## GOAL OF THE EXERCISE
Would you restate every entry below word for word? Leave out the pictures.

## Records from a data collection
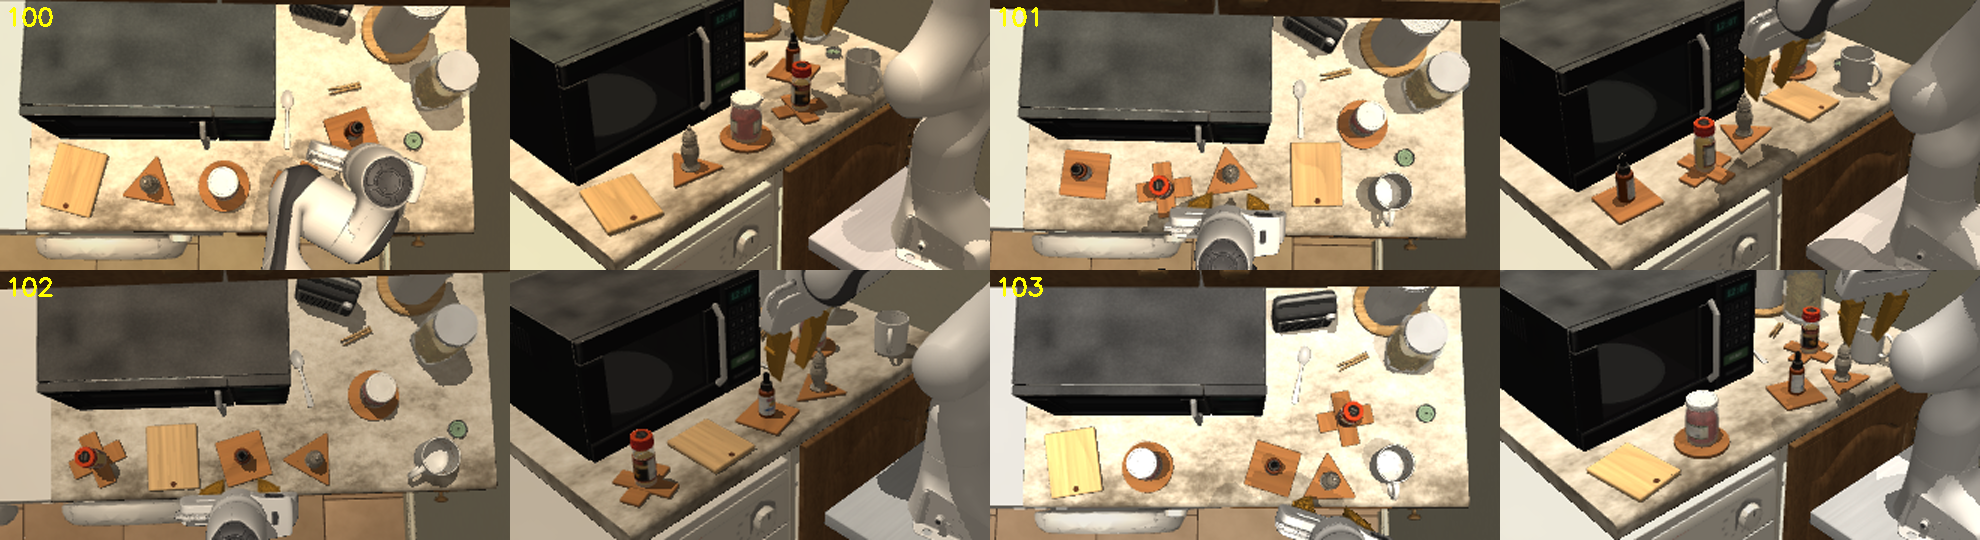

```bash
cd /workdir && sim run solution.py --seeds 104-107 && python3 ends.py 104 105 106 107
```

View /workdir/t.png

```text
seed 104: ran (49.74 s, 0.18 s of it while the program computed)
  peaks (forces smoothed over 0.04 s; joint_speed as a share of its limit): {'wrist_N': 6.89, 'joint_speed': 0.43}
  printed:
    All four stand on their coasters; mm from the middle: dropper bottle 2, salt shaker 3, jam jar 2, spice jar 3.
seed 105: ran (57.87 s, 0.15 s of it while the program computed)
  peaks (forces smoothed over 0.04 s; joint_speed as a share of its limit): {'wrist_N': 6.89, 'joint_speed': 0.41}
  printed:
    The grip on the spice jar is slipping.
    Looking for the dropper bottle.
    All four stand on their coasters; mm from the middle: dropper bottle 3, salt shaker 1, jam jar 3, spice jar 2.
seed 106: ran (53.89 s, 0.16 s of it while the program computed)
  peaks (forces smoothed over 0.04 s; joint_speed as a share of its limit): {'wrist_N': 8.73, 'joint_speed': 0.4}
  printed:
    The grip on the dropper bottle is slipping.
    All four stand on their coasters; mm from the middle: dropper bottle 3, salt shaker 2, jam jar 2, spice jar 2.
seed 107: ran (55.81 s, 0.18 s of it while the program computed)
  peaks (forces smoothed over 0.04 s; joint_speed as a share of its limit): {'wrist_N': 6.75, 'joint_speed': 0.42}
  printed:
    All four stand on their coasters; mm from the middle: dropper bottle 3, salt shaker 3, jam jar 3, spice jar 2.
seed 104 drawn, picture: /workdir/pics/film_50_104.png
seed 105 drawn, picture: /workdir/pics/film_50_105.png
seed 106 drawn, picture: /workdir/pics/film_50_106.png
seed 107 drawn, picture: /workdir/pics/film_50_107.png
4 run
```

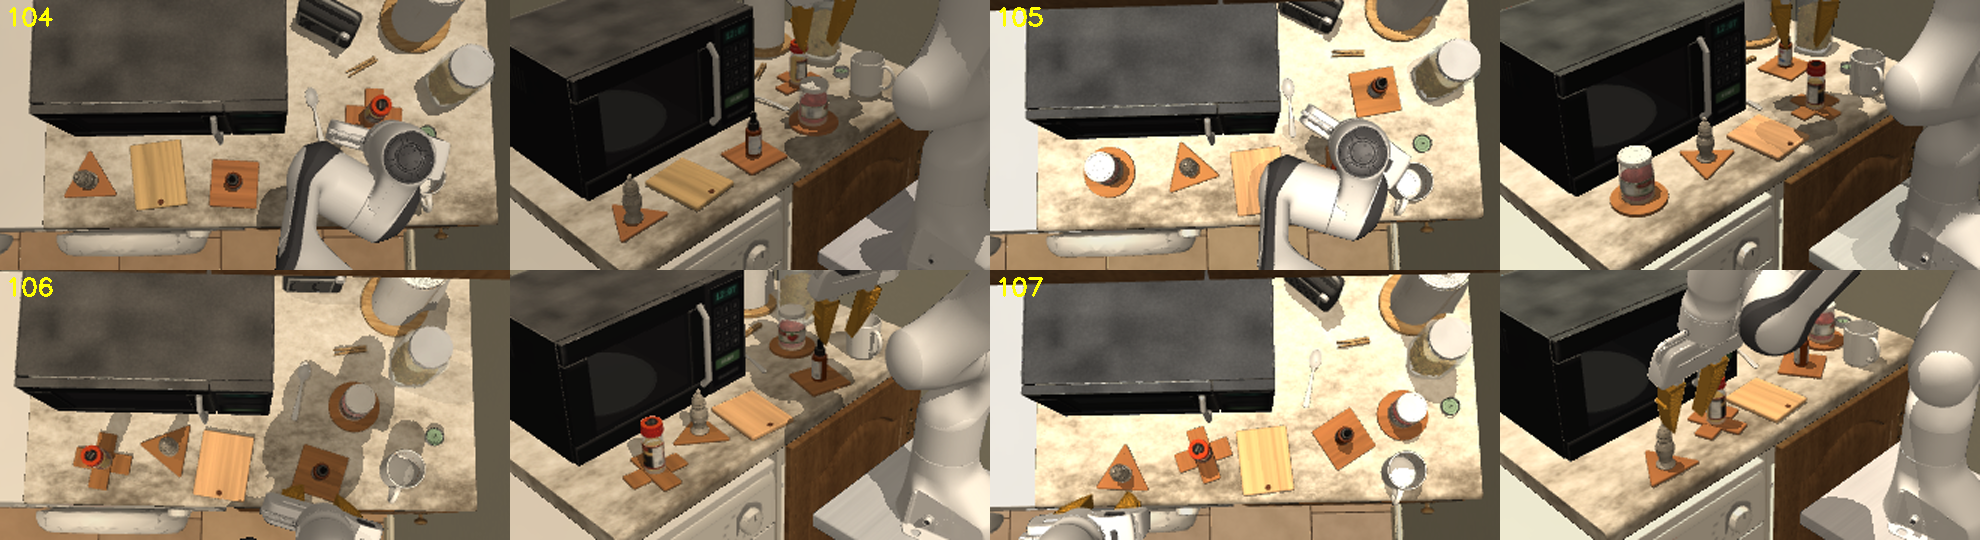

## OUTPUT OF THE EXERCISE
```bash
cd /workdir && sim run solution.py --seeds 104-107 && python3 ends.py 104 105 106 107
```

View /workdir/t.png

```text
seed 104: ran (49.74 s, 0.18 s of it while the program computed)
  peaks (forces smoothed over 0.04 s; joint_speed as a share of its limit): {'wrist_N': 6.89, 'joint_speed': 0.43}
  printed:
    All four stand on their coasters; mm from the middle: dropper bottle 2, salt shaker 3, jam jar 2, spice jar 3.
seed 105: ran (57.87 s, 0.15 s of it while the program computed)
  peaks (forces smoothed over 0.04 s; joint_speed as a share of its limit): {'wrist_N': 6.89, 'joint_speed': 0.41}
  printed:
    The grip on the spice jar is slipping.
    Looking for the dropper bottle.
    All four stand on their coasters; mm from the middle: dropper bottle 3, salt shaker 1, jam jar 3, spice jar 2.
seed 106: ran (53.89 s, 0.16 s of it while the program computed)
  peaks (forces smoothed over 0.04 s; joint_speed as a share of its limit): {'wrist_N': 8.73, 'joint_speed': 0.4}
  printed:
    The grip on the dropper bottle is slipping.
    All four stand on their coasters; mm from the middle: dropper bottle 3, salt shaker 2, jam jar 2, spice jar 2.
seed 107: ran (55.81 s, 0.18 s of it while the program computed)
  peaks (forces smoothed over 0.04 s; joint_speed as a share of its limit): {'wrist_N': 6.75, 'joint_speed': 0.42}
  printed:
    All four stand on their coasters; mm from the middle: dropper bottle 3, salt shaker 3, jam jar 3, spice jar 2.
seed 104 drawn, picture: /workdir/pics/film_50_104.png
seed 105 drawn, picture: /workdir/pics/film_50_105.png
seed 106 drawn, picture: /workdir/pics/film_50_106.png
seed 107 drawn, picture: /workdir/pics/film_50_107.png
4 run
```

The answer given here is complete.